California Man Bit by Rattlesnake 5 Times, Rushed to Hospital for Antivenom

A California man was rushed to hospital and given numerous bottles of antivenom after he was bitten by a rattlesnake five times.

Frequent surfer Matt Gmyr had just emerged from the water at South Torrey Pines Beach in San Diego when he swung his feet on the ground and felt like someone had "dropped a knife" on his foot, 12 News reported.

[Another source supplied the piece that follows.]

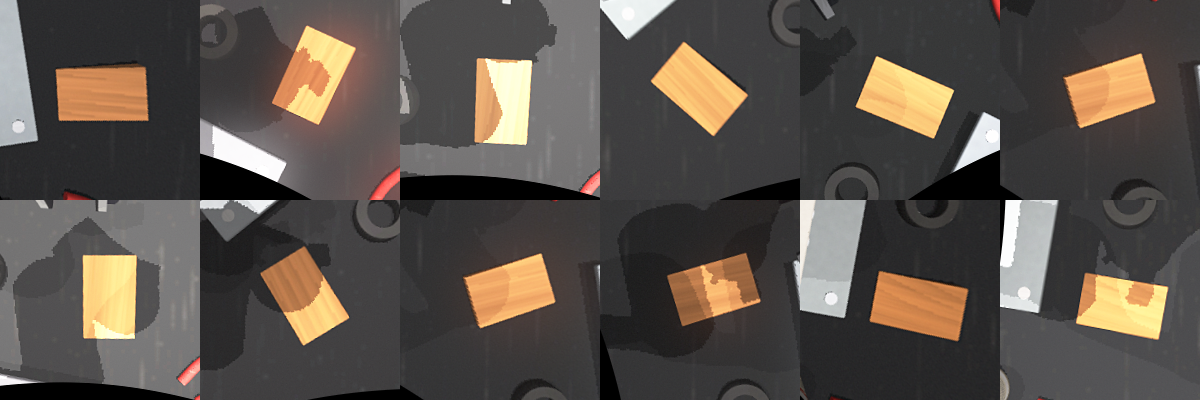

After feeling the pain, Gmyr looked down and saw a rattlesnake "attached to [his] foot."

Rattesnake
A stock photo shows a coiled rattlesnake. They are abundant in California at this time of year. HRossD/Getty Images

Rattlesnakes are venomous and bites can be dangerous if they go untreated. The bites are rarely fatal because of the wide distribution of antivenom in the state, however, the venom can cause other severe complications. The venom has the ability to cause tissue damage and in some cases, internal hemorrhaging.

The snakes are not usually aggressive but they will attack if they feel threatened. According to the U.S. Department of Agriculture, most bites occur when the snakes are handled or accidentally touched, as was the case with Gmyr.

The rattlesnake that bit Gmyr was around 1 and a half foot long, 12 News reported, and likely to be a recent hatchling.

Gmyr was immediately assisted by paramedics and lifeguards who stabilized him before rushing him to the hospital. By this time, he was already starting to feel the impacts of the venom in his body, 12 News reported.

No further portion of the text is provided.